Maidar stamps his foot down onto the rock.

“This.”

I stare at him and at Ruskin again, to check I’m not losing my mind. A smile plays on Ruskin’s lips, and I guess he’s used to this kind of thing from his old tutor.

“The mountain? But that’s not metal.”

“Augium ore. These mountains are full of big seams of the stuff. It’s where the augium I sold you was mined from. That’s what you’ll be reading.”

“But that has to be miles underground,” I protest again. “I can’t get more than a hundred feet down when I’m trying to read the iron in the Seelie Court.”

“Aye, but there’s probably dark magics holding you back there—keeping you from interfering with the iron. But these mountains have been here since the beginning of Faerie—since before the courts. The founding stone of the Seelie Court was hewn from these very peaks. They emanate power; they don’t stifle it.”

“Besides,” says Ruskin, perching himself elegantly on the edge of an outcrop, “if you can manage this, then the iron will be a piece of cake.”

I try to take encouragement from their words, but it feels like they’re asking too much of me. Still, what do I have to lose by trying?

“All right, I’ll give it a go.”

“Remember the layers, Eleanor, that’s what will take you deeper. Search out the cells.”

“And when you feel like you can’t possibly go any further, keep going,” says Ruskin.

That sounds like utterly useless advice to me, but arguing would only hurt my focus right now. I crouch down onto my haunches, laying a hand against the cold rock.

“Okay,” I say, shaking back my hair and closing my eyes.

It’s odd at first, because the top of the mountains is all stone. There’s nothing for my magic to grab onto in the vast stretch of metal-less space.

Then I hit the first seam. It’s like a lifeline that my power latches onto, wrapping itself around the rich well of augium. We’re close enough to the surface that the memories are easily reached. I sense being opened up to the light, tunnels slowly constructed, dug out beside the seam, and then hundreds of quick, hard-working hands, chipping away at the ore, pulling it loose.

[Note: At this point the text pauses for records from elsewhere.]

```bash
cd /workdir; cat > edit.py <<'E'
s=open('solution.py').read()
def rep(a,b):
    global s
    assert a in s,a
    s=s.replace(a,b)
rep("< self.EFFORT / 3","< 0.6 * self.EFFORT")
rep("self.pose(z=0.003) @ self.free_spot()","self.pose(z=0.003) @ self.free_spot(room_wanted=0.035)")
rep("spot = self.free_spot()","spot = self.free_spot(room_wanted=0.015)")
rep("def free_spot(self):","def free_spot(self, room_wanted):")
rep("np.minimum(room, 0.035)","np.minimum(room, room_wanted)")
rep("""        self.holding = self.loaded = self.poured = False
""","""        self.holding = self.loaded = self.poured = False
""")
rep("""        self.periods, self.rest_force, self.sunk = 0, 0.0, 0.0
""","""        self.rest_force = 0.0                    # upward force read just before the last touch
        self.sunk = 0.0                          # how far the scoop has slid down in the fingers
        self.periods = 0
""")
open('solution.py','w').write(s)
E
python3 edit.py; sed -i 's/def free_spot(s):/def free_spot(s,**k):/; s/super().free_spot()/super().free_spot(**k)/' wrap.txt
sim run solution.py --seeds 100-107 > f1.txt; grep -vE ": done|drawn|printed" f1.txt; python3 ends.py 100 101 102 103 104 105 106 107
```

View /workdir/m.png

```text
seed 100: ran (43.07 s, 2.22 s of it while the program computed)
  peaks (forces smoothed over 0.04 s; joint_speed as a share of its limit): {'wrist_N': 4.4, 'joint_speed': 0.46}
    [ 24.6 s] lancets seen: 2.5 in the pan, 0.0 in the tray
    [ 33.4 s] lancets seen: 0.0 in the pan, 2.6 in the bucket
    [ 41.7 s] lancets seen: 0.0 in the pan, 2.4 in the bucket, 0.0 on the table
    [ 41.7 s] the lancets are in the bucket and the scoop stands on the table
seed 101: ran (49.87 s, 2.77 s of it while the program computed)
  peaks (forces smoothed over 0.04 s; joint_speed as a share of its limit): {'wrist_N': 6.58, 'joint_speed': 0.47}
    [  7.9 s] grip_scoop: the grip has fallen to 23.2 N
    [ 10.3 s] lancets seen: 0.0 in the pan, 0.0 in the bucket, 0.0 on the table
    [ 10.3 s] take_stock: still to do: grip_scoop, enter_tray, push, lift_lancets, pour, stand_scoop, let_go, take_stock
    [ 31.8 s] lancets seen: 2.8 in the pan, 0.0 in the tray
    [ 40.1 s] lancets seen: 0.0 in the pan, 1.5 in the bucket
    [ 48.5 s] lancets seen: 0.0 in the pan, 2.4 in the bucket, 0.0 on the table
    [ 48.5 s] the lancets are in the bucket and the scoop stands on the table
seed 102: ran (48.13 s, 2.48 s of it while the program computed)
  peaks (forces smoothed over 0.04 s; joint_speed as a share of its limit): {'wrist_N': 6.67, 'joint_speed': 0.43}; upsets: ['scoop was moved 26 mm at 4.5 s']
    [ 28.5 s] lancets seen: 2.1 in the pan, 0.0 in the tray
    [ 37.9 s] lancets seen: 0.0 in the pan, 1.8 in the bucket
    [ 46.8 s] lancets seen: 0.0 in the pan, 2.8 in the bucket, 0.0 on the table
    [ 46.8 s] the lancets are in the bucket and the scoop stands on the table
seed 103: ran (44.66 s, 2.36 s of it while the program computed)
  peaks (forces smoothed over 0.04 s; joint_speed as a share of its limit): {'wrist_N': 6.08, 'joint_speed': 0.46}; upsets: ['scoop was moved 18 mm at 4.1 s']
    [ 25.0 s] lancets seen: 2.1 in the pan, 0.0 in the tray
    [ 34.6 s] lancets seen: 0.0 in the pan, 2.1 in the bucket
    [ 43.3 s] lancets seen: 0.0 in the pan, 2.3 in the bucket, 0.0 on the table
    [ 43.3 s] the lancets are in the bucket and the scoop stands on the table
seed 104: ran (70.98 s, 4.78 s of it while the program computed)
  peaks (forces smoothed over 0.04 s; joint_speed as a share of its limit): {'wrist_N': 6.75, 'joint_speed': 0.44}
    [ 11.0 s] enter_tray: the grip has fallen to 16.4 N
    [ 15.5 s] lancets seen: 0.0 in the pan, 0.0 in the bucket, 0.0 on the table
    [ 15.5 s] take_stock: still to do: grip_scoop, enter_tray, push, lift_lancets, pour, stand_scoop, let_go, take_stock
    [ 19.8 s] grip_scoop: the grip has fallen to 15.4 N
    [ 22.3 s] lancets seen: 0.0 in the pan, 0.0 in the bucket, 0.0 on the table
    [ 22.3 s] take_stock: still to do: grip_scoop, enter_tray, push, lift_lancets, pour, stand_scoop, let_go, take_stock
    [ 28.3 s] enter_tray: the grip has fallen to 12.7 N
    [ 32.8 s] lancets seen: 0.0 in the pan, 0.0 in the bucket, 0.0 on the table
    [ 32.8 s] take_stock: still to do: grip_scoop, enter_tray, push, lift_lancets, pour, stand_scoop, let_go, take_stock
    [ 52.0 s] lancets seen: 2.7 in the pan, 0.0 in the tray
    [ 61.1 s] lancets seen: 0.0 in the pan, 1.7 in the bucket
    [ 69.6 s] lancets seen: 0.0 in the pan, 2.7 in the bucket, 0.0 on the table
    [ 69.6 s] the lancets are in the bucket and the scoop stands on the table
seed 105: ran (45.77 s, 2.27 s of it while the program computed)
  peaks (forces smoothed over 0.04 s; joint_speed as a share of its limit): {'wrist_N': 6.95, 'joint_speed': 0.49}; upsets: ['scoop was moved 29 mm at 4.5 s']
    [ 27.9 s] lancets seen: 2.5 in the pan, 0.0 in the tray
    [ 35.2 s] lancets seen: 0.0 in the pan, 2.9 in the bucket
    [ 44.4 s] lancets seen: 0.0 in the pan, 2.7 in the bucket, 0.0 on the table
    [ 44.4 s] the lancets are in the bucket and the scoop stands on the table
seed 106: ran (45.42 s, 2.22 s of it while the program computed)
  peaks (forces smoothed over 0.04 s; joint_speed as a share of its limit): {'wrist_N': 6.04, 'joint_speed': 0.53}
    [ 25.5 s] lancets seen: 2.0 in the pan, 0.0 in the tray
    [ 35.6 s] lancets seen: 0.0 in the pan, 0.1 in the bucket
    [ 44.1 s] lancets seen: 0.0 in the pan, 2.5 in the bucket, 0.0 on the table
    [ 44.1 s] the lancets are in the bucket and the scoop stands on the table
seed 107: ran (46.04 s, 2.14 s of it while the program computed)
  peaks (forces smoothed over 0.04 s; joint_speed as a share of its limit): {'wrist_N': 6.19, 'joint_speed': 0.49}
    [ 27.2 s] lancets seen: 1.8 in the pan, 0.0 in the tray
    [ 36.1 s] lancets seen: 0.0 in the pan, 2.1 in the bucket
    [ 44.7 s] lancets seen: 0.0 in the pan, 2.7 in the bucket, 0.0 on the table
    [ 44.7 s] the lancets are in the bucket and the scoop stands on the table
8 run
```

“There’s been mining on this mountain,” I say, although Maidar already told me as much. “They started on the west side and tunneled east, but stopped short of one of the biggest seams.”

“That’s right. There’s not been as much demand for augium in recent years. They closed the mine down,” confirms Maidar. “What else? Go deeper, girl, like with the cup.”

I scrunch up my forehead, concentrating. I try to recall what it was like with the cup, forgetting its shape and form to focus instead on the tiny details of its surface. I study the glittering crystals of augium, tracing their ridges and dips in my mind’s eye. More memories come to me, more brutal than the previous set.

“A battle rages on overhead. The augium can feel the vibrations. The stone is porous, and the metal can taste the traces of spilled blood,” I say, my heart aching with the pain of it, even if it is just echoes of suffering long past.

“That’s surely not the Great Divide?” I hear Ruskin say. “I didn’t think any battles were fought this far into Unseelie territory.”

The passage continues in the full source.